Alito wondered if the justices could delay the effect of such a ruling to allow states and perhaps the federal government to act. Scalia said he believes Congress would act.

"This Congress, your honor?" Verrilli said to widespread laughter in a packed courtroom that included leading congressional Democrats and Republicans.

Kennedy voted to strike down the health law in 2012, but on Wednesday he asked questions of both sides that made it hard to tell where he might come out this time.

He suggested that challenger Carvin's argument raised a "serious" constitutional problem affecting the relationship between states and the federal government.

On the other hand, he seemed less than convinced by Verrilli's reading of the law to allow the subsidies nationwide.

Millions of people could be affected by the court's decision. The justices are trying to determine whether the law makes people in all 50 states eligible for federal tax subsidies to cut the cost of insurance premiums. Or, does it limit tax credits to people who live in states that created their own health insurance marketplaces? More than 150,000 people in Indiana could be affected by the decision.

A ruling that limits where subsidies are available would have dramatic consequences because roughly three dozen states opted against their own marketplace, or exchange, and instead rely on the U.S. Health and Human Services Department's healthcare.gov. Independent studies estimate that 8 million people could lose insurance coverage.

Activists on both sides were in place outside the marble courthouse by 5:30 a.m. Wednesday. Some held placards showing how many people in each state would lose insurance if the court ruled that the law does not allow subsidies everywhere.

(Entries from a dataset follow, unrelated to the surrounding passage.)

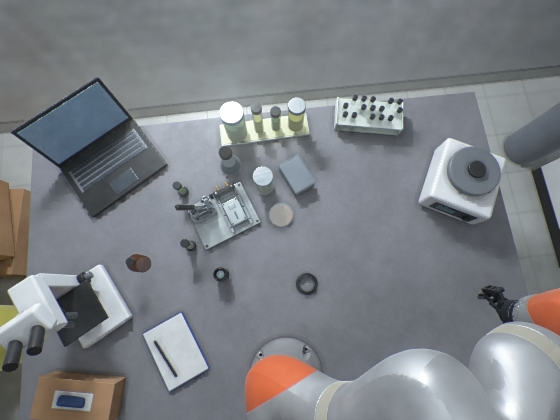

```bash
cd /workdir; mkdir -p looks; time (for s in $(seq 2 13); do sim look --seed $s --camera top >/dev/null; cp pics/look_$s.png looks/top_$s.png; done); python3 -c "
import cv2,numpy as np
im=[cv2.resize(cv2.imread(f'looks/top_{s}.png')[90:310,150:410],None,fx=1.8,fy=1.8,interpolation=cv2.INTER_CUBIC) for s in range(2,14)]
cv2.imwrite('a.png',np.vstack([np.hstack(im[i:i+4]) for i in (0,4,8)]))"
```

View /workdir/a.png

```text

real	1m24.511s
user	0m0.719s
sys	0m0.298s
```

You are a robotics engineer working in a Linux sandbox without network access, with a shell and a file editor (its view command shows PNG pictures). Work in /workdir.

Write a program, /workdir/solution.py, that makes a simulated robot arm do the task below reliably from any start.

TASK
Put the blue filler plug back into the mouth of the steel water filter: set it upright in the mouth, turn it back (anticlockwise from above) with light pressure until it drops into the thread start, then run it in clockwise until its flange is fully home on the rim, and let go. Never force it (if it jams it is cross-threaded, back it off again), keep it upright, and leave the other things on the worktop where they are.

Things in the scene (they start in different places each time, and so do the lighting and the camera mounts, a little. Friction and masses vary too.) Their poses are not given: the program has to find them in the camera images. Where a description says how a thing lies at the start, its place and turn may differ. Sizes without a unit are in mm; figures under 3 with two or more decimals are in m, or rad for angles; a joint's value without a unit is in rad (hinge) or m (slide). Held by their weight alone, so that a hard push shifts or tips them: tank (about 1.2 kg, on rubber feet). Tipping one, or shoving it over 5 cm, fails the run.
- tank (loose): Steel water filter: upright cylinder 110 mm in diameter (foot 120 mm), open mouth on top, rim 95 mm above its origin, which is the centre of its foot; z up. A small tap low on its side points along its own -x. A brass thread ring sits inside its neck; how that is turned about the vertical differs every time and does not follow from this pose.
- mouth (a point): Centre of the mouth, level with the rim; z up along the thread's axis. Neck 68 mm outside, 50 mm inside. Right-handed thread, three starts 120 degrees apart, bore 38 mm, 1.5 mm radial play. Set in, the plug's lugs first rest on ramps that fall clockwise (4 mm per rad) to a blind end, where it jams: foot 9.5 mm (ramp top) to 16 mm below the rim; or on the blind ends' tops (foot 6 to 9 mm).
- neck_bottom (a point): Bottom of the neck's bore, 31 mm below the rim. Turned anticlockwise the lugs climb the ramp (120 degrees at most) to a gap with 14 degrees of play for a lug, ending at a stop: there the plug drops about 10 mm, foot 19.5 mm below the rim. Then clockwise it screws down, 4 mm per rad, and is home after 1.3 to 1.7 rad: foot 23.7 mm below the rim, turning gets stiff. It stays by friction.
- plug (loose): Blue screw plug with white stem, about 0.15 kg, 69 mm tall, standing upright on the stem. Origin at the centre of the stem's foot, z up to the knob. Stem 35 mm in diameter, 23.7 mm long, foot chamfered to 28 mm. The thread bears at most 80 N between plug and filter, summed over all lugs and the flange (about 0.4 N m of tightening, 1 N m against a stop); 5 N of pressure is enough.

Opponents of the Affordable Care Act failed to kill the law in an epic, election-year Supreme Court case in 2012. Chief Justice Roberts joined with the court's liberal justices and provided the crucial vote to uphold the law in the midst of Obama's re-election campaign.

The new case, part of a long-running political and legal fight to get rid of the law also known as Obamacare, focuses on the four words "established by the state" in a law that runs more than 900 pages.

The administration counters that the law was written to dramatically reduce the ranks of uninsured, and that it would make no sense to condition subsidies on where people live. The phrase "established by the state," is what the administration calls a "term of art" that takes in both state- and federally run exchanges. The administration also says the term cannot be read in isolation, and that other parts of the law show that subsidies should be widely available.

Each side in the case argues that the law unambiguously supports only its position. One other option for the court is to declare the law is ambiguous when it comes to subsidies and defer to the Internal Revenue Service's regulations making tax credits available nationwide.

Partisan and ideological divisions remain stark for a law that passed Congress in 2010 with no Republican votes. Of the judges who have ruled on lawsuits over the subsidies, Democratic appointees have sided with the administration and Republican appointees have been with the challengers.

A decision is expected by late June.